RDC : l’épidémie de Monkeypox déclarée au Maniema

RDC : l’épidémie de Monkeypox déclarée au Maniema

L’épidémie de MonkeyPox a été déclaré ce jeudi 9 décembre dans la province du Maniema. Cette déclaration a été par le Gouverneur ad intérim de cette province, Afani Idrissa. Et elle intervient après que la zone de santé de Tunda, dans le territoire de Kibombo a notifié 191 cas avec 24 décès dont les échantillons prélevés dans différentes aires de santé de cette partie du Maniema ont été confirmés par le laboratoire de l’INRB. 

Le gouverneur ad intérim sollicite l’appui de tous pour freiner la propagation de cette épidémie en province.  

« Depuis la trente-neuvième semaine de l’année 2021, la zone de santé de Tunda dans le territoire de Kibombo a notifiée 191 cas dont 24 décès dus au Monkeypox.  Au cours de la quarantième semaine, les échantillons prélevés dans les aires de santé de Wenga, Utchu et Weta ont été envoyés à l’INRB pour des  analyses dont les résultats viennent de confirmer l’épidémie. Eu égard à ce qui précède, je déclare l’épidémie de Monkeypox dans la province du Maniema et sollicite l’appui du gouvernement central, des partenaires au développement ainsi que des humanitaires pour lutter contre cette épidémie.», a dit Afani Idrissa.  
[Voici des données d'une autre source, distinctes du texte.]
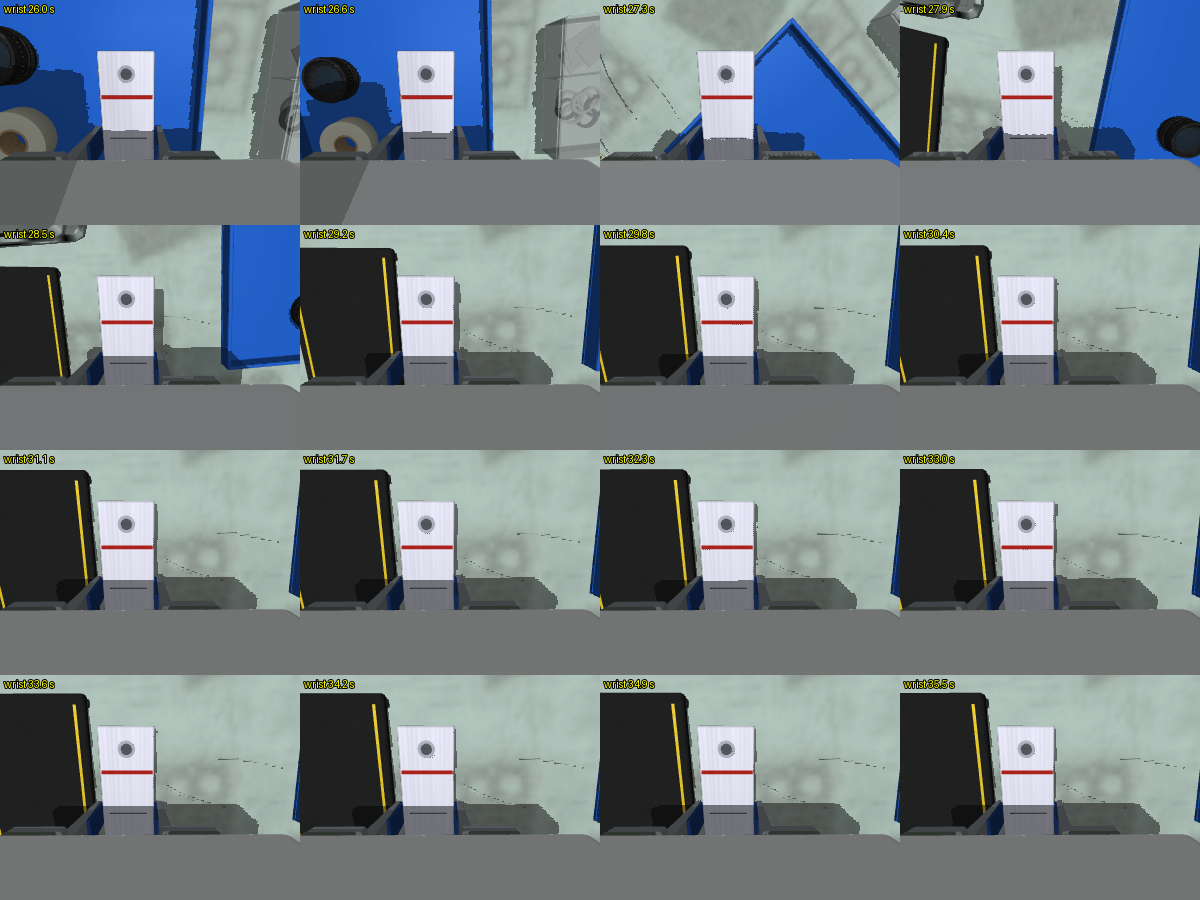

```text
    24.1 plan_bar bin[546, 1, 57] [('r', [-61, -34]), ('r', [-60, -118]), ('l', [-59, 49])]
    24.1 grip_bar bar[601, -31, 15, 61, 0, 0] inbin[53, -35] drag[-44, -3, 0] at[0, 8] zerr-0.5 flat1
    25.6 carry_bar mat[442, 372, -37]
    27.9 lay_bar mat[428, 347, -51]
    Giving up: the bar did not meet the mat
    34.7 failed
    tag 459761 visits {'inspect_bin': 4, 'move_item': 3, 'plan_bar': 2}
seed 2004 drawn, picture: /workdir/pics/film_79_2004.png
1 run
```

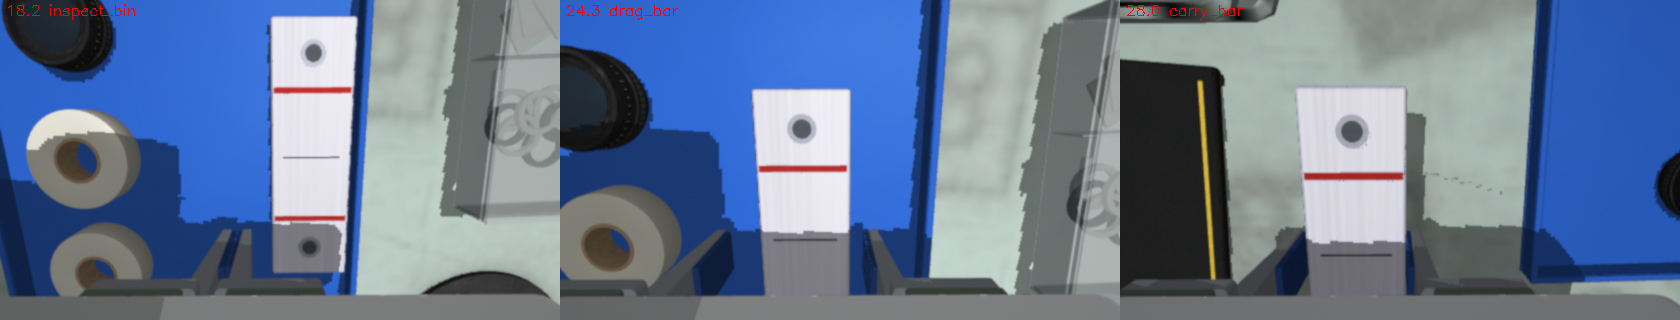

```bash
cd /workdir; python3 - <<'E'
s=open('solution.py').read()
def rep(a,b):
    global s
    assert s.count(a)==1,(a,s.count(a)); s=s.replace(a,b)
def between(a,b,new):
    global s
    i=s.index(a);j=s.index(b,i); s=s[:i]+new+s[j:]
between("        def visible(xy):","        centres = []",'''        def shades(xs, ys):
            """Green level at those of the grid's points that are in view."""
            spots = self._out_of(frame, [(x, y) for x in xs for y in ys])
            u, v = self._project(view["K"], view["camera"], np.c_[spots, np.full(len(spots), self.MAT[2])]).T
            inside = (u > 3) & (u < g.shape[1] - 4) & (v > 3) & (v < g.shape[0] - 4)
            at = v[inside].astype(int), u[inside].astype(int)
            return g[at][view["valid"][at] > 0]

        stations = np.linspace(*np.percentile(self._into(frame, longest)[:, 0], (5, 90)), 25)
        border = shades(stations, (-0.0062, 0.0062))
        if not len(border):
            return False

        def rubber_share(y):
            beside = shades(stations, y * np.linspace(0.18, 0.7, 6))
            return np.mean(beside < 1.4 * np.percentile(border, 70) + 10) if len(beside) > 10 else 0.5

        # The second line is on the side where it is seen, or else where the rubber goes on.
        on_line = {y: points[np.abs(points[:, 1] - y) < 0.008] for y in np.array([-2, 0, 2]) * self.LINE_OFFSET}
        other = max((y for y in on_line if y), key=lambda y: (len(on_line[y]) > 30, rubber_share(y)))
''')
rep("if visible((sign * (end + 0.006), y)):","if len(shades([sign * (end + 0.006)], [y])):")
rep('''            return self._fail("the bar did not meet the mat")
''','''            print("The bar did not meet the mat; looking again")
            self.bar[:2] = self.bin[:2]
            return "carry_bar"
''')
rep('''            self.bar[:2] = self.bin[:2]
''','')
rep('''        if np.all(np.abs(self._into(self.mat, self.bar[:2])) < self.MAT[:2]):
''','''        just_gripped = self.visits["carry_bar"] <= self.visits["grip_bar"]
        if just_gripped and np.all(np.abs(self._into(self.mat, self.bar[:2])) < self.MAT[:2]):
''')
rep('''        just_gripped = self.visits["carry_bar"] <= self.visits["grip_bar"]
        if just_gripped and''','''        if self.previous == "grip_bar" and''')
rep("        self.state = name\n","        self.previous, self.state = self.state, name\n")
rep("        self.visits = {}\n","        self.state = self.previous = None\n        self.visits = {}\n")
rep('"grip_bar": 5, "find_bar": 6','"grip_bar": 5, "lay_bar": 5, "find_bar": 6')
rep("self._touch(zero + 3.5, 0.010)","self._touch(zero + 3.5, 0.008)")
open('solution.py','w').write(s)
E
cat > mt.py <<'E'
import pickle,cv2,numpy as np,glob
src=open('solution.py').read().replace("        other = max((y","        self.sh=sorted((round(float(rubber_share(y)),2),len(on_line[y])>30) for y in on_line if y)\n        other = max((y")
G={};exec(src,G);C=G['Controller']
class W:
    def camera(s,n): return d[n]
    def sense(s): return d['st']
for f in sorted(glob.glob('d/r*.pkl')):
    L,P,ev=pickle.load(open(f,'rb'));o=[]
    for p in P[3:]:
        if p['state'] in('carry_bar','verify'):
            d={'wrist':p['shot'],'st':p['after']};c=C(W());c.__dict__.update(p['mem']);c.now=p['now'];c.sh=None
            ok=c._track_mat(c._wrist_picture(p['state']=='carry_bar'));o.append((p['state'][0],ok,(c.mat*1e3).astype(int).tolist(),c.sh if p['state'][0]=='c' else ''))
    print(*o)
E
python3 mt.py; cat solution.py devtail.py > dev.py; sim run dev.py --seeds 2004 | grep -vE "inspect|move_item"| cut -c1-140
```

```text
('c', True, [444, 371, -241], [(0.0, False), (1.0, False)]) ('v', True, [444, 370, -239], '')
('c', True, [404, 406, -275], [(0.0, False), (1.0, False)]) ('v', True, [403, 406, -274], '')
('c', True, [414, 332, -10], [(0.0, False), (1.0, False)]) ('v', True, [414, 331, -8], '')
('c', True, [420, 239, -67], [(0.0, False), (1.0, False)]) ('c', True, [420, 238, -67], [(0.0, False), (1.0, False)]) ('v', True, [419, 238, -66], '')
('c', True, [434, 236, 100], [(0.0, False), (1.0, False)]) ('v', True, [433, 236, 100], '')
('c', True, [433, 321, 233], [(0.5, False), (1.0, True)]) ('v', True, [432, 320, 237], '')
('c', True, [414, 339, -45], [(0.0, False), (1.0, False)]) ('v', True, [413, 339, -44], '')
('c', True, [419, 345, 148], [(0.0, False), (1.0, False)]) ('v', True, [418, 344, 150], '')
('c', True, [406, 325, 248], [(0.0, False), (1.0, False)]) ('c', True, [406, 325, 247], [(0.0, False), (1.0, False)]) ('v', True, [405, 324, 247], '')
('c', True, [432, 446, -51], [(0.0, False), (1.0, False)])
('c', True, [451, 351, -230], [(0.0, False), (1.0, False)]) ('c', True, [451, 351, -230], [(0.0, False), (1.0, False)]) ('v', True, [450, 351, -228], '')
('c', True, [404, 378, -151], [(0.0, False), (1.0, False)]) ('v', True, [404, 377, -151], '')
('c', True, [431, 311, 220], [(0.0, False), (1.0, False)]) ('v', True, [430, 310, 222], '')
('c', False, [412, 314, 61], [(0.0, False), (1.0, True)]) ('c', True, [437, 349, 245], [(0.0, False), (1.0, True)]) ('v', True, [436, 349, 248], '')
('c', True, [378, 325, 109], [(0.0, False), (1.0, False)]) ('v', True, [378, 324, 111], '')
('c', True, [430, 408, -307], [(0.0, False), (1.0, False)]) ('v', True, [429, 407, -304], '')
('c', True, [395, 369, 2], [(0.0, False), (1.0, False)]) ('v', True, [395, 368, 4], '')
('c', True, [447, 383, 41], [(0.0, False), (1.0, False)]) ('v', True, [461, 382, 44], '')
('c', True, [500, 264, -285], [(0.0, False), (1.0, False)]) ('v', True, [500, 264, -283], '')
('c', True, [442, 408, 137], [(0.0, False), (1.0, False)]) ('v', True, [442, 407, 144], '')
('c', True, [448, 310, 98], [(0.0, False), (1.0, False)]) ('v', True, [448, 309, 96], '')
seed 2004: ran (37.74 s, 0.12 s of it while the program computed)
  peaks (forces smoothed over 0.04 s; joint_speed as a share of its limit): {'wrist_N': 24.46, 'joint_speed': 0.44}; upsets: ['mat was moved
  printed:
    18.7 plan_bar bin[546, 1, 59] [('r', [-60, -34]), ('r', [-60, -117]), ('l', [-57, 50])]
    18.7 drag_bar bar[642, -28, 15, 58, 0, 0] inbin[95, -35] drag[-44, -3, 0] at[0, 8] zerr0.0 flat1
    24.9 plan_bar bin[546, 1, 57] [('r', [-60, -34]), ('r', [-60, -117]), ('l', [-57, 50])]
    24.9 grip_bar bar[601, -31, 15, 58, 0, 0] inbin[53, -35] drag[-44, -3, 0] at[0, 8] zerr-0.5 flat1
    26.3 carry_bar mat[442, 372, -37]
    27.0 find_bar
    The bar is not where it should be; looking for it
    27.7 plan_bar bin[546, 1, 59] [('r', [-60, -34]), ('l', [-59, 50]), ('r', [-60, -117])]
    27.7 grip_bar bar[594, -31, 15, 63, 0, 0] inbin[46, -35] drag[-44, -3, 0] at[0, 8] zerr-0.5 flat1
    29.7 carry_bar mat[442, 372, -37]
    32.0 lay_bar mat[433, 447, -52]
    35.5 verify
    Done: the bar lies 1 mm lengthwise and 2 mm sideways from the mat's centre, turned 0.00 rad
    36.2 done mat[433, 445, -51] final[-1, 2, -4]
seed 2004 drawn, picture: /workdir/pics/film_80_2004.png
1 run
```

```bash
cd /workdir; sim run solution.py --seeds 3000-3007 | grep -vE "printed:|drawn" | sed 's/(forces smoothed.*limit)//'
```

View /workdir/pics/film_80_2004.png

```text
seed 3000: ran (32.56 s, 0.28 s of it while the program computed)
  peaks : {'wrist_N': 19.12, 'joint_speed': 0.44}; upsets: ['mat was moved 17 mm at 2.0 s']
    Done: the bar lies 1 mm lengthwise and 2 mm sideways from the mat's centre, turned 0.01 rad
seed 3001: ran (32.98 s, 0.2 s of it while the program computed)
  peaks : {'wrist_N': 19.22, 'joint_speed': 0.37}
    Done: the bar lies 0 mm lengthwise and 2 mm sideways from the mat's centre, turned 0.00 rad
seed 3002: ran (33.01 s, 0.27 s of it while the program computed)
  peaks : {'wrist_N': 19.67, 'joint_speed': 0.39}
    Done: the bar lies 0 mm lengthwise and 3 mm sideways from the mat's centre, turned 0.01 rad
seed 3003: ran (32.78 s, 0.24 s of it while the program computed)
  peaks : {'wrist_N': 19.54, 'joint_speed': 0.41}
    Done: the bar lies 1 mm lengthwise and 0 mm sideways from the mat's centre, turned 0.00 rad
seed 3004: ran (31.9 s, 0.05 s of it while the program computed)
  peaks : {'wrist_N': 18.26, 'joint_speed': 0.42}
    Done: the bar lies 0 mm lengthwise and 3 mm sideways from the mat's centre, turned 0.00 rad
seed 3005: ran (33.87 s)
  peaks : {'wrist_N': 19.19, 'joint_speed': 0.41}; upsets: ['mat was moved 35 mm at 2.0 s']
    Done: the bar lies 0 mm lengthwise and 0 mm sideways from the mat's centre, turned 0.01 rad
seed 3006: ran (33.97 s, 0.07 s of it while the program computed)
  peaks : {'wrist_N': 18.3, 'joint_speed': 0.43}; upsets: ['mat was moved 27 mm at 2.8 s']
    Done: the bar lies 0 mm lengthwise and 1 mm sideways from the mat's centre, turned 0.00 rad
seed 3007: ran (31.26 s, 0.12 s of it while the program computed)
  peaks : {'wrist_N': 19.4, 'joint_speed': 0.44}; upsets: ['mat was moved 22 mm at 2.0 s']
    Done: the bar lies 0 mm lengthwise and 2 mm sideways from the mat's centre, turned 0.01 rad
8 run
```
Il demande, par ailleurs, à la population du Maniema de consulter les centres de santé en cas de fièvre :  

« Je demande à toute la population du Maniema en général et celle du territoire de KIBOMBO en particulier de pouvoir consulter les centres de santé les plus proches en cas de fièvre et éruption généralisée marquée au niveau de la face, des pommes des mains et plantes des pieds ».

Rappels sur monkeypox

Le monkeypox est une maladie largement auto-limitante, c’est-à-dire une maladie qui se résout elle-même. Des éruptions cutanées vésiculaires généralisées, de la fièvre et un gonflement douloureux des mâchoires sont des symptômes caractéristiques associés à une infection. Bien qu’il n’y ait pas de médicament spécifique pour traiter la maladie, lorsque des soins de soutien intensifs sont fournis, pratiquement tous les patients se rétablissent complètement, comme nous l’avons vu avec la flambée actuelle.

L’infection résulte d’un contact direct avec le sang, les fluides corporels, ou des éruptions cutanées d’animaux infectés (manipulation de macaques infectés, ou de rongeurs).

La transmission secondaire d’humain à humain, résulte d’un contact étroit avec les excrétions des voies respiratoires infectées, avec les lésions de la peau d’une personne infectée ou avec des objets contaminés récemment.

Après une période d’incubation de 6 à 16 jours, la période de l’invasion (0-5 jours), est caractérisée par de la fièvre, des maux de tête intenses, une lymphadénopathie (gonflement des ganglions lymphatiques), des douleurs musculaires. Puis survient une éruption cutanée sur le visage (dans 95% des cas), sur les paumes des mains et la plante des pieds (75%) et presque simultanément sur le corps. L’éruption se manifeste par des maculopapules (lésions avec un fond plat), puis des vésicules (petites cloques remplies de liquide), et des pustules, suivies par des croûtes. Les symptômes de la variole du singe durent habituellement de 14 à 21 jours.

Le virus est transmis par un animal infecté ou par contacts avec des éruptions cutanées, du sang ou les fluides corporels de l’animal. Le virus peut aussi être transmis personne à personne par contact et le contact respiratoire ou direct avec la literie ou les vêtements contaminés.

Il n’y a pas de traitement spécifique pour monkeypox.